Mechanism of peripheral nerve modulation and recent applications
Published in International Journal of Optomechatronics, 2021
Heejae Shin, Minseok Kang, Sanghoon Lee
Neurons are activated by an external stimulus above the threshold or by commands from the brain or the spinal cord. And when activated, voltage-gated Na+ channels located at the membrane are opened. In the case of Na+, since the concentration outside the cell is higher than that inside the cell, the Na+ ions rush into the cell as soon as the channel is opened, reducing the voltage polarity between inside and outside the cell. This process is called depolarization. When the depolarization process is finished, the voltage-gated Na+ channel is closed again and the voltage-gated K+ channel is opened. In the case of K+, since the concentration inside the cell is higher than the concentration outside the cell, K+ ions are released to the outside of the cell as soon as the channel is opened, and the potential within the cell gradually becomes relatively negative (repolarization), and later, a potential value lower than the resting membrane potential is obtained (hyperpolarization). After that, when the membrane potassium permeability returns to the resting state value, the membrane potential returns to the resting membrane potential value (Figure 1(d)). Due to the initial diffusion of Na+, the voltage-gated Na+ channel located next to it is also opened and the above process is repeated. Through this process, the action potential propagates along the entire axon, and at the end of the neuron (axon terminal), the specific type and amount of neurotransmitter are released based on the information of action potential.[16,17]
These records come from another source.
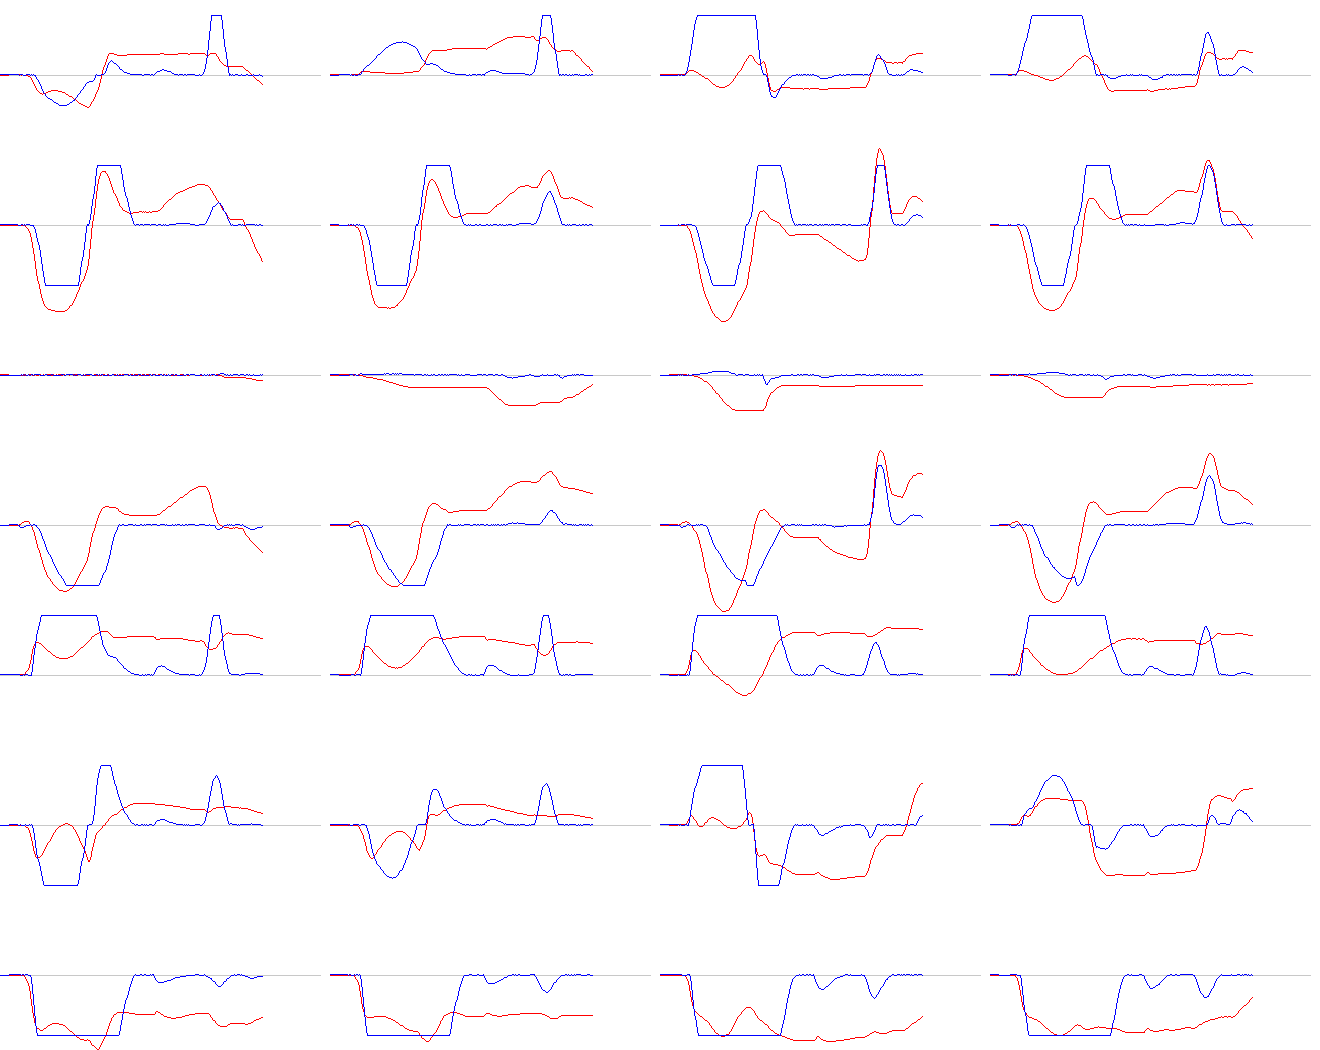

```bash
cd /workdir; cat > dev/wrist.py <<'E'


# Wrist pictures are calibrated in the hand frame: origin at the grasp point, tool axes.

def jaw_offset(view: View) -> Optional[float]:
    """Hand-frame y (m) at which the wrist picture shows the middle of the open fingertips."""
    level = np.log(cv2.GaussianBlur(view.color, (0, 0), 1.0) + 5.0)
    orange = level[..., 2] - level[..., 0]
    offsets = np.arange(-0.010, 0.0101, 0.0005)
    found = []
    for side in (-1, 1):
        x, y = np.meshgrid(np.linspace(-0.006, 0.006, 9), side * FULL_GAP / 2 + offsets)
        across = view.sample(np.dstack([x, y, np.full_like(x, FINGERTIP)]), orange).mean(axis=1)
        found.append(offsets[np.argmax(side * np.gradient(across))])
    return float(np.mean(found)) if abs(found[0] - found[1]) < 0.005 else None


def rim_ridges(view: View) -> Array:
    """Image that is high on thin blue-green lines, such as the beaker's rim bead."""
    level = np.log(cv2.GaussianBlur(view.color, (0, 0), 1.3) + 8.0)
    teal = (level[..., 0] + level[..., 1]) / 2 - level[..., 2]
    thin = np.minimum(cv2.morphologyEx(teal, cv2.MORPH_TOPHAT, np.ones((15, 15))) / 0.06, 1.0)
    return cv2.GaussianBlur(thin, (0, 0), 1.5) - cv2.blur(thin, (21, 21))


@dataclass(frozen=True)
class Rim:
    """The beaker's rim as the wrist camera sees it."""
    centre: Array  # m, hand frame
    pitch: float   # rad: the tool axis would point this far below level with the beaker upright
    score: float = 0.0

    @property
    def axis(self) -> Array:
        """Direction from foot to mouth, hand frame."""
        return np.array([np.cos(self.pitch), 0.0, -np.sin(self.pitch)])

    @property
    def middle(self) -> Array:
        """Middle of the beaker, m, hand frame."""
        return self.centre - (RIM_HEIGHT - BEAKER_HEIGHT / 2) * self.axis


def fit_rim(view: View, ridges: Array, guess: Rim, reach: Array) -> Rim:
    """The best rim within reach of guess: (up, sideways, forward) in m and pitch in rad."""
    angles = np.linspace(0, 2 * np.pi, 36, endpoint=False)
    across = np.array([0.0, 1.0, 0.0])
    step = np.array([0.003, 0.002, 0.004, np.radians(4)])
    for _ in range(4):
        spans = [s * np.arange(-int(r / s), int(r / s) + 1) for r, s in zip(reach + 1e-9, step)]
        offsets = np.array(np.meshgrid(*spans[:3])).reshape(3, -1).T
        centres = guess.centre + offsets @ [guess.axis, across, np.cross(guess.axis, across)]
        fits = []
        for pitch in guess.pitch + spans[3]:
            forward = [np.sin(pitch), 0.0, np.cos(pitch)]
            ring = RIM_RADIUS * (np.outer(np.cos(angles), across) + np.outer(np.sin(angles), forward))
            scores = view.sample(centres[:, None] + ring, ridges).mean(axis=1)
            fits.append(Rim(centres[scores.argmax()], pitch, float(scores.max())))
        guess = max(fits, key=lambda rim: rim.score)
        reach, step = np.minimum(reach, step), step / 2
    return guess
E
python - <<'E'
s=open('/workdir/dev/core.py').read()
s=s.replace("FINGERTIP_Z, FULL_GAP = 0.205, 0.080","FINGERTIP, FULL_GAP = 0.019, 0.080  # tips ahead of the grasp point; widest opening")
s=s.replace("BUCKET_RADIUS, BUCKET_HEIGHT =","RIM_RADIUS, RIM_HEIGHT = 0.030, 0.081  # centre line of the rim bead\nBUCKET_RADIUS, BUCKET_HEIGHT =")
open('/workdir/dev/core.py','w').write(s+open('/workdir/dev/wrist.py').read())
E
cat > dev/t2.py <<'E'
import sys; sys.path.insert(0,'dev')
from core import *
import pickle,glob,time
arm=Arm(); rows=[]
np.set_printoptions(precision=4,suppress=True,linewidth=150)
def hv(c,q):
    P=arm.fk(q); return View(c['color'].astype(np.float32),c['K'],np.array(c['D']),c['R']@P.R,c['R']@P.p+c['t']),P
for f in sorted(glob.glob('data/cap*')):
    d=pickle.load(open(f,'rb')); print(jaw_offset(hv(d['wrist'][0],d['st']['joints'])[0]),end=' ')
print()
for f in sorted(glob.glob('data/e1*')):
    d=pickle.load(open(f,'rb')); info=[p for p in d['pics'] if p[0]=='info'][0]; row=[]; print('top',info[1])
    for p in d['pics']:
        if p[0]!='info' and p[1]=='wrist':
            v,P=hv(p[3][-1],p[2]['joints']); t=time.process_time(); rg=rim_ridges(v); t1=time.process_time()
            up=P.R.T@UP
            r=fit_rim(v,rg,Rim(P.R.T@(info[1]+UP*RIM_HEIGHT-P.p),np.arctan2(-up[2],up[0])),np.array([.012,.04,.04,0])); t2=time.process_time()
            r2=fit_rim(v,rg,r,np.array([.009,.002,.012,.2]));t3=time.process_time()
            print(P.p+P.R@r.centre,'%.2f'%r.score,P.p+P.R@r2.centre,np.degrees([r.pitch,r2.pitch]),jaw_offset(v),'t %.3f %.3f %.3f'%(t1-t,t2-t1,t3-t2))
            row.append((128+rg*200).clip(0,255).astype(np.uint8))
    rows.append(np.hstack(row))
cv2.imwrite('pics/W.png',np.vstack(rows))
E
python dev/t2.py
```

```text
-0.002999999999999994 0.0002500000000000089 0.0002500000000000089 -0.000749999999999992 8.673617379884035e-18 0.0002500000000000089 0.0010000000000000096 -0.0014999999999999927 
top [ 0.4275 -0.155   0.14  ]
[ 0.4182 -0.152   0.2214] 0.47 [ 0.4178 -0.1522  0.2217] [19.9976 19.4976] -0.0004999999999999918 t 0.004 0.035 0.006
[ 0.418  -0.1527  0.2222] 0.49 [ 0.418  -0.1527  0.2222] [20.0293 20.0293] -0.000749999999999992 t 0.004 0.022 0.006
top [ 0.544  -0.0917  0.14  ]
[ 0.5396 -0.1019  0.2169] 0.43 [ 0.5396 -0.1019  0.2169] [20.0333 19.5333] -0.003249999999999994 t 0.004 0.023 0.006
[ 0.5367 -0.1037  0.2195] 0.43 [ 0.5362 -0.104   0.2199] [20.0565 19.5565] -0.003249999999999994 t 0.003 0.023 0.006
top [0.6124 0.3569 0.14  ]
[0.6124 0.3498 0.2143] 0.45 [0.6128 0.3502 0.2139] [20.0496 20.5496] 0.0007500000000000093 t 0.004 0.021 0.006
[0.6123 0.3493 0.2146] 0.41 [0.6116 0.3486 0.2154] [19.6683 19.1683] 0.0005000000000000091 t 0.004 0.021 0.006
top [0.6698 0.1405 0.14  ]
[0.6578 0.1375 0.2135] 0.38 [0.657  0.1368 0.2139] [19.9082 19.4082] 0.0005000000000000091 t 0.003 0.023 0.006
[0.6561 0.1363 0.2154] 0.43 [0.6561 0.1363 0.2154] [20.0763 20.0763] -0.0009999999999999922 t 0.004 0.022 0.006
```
Emerging memristive neurons for neuromorphic computing and sensing
Published in Science and Technology of Advanced Materials, 2023
Zhiyuan Li, Wei Tang, Beining Zhang, Rui Yang, Xiangshui Miao
The working process of biological neurons involves complex ion dynamics processes. The neuronal membrane serves as a barrier between the external environment and the neuronal cytoplasm, across which various ion exchange processes take place. These processes are in turn governed by voltage-dependent opening and closing of ion channels (e.g. Na+ and K+ ion channels) [46,47]. As illustrated in Figure 1(b), an action potential can normally be roughly divided into four segments: resting potential, depolarization, repolarization, and hyperpolarization. Initially, the neuron is in a resting potential (usually ~−70 mV), the membrane potential maintains a constant charge gradient (Na+/K+ pump). When incoming spikes induce the membrane potential to reach the threshold of the neuron (usually ~−55 mV), Na+ ion channels are activated, and the rapid influx of Na+ ions results in depolarization of the membrane potential. Then, the voltage-gated K+ ions channels determine physiological processes of repolarization and hyperpolarization. Ion pumps allow K+ ions to flow out of the cell membrane, the membrane potential decreases rapidly, until it reaches a new resting state when the outward of K+ ions balance the inward of Na+ ions. This spike generation process is an all-or-none event, a spike generates when its membrane potential exceeds the threshold; Otherwise, the membrane potential boosting lasts for a short time without leading to spike generation. Note that after the neuron emitting an action potential, it remains nonresponsive to subsequent stimuli for a certain period of time, called as the refractory period.